Aged 10, Isy Suttie released a balloon from her garden, with a plea for a pen pal inside. She hoped it would reach Australia – but instead, it reached 25-year-old Dave two doors down the road. So (according to her new show), began a lifelong friendship, in which the minstrel-comedian and her former neighbour swap tales of their malfunctioning love lives. Suttie's show, a real gem, intercuts episodes from her own romantic history with the story of Dave and Pearl. Pearl is an unhappily married Surreyite whose boxed-up heart Dave prises loose. It's soppy as heck, charmingly so – and Suttie's eye for revealing detail yields plenty of laughs.
It's a more mature piece than its 2007 predecessor, in which Suttie steps out from behind the Alan Bennett-isms and shows us a little of herself. She talks us through her disastrous relationships, with which she persevered in defiance of the bad signs – her boyfriend colouring her hand black with a pen while she slept, for example. In such details, one detects the tang of lived experience. The same quality abounds in Pearl and Dave's story, as when Pearl speaks sadly of her husband "going to strip clubs when his team wins, because apparently they serve real ale".

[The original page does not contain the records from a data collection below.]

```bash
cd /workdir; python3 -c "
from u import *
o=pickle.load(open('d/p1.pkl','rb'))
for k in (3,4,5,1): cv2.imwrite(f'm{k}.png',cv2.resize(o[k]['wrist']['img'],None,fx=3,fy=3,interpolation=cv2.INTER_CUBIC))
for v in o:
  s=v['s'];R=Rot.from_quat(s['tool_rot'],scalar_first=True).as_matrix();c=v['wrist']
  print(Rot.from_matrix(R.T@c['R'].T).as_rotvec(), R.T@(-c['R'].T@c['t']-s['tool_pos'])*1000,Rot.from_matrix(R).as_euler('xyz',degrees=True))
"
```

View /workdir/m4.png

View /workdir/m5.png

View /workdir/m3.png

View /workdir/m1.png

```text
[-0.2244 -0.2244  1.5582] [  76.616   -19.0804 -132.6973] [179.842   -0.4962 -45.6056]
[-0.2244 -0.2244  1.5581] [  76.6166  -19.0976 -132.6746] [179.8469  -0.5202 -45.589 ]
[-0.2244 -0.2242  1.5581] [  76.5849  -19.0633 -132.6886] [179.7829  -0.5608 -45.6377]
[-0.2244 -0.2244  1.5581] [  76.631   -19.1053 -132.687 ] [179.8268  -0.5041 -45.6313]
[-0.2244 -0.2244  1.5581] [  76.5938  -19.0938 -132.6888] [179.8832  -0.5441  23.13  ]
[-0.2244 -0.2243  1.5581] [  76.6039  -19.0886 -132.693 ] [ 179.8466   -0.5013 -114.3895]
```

After a tentative seduction by Facebook, Pearl herself is soon stripping – for Dave. Her shy shedding of inhibition and his gruff inarticulacy (he sounds like John Shuttleworth) are beautifully caught by Suttie, usually in word-dense songs underscored by sparkly acoustic guitar. One of them rhymes "Sambuca" with "rebuke her", which is impossible to dislike. The standup sections on Suttie's own love life are overshadowed by this tender tale of old-fashioned sweethearts in a new-fangled world. By the end, we're hooked on it less because it's funny – which it is – but because it's lovely.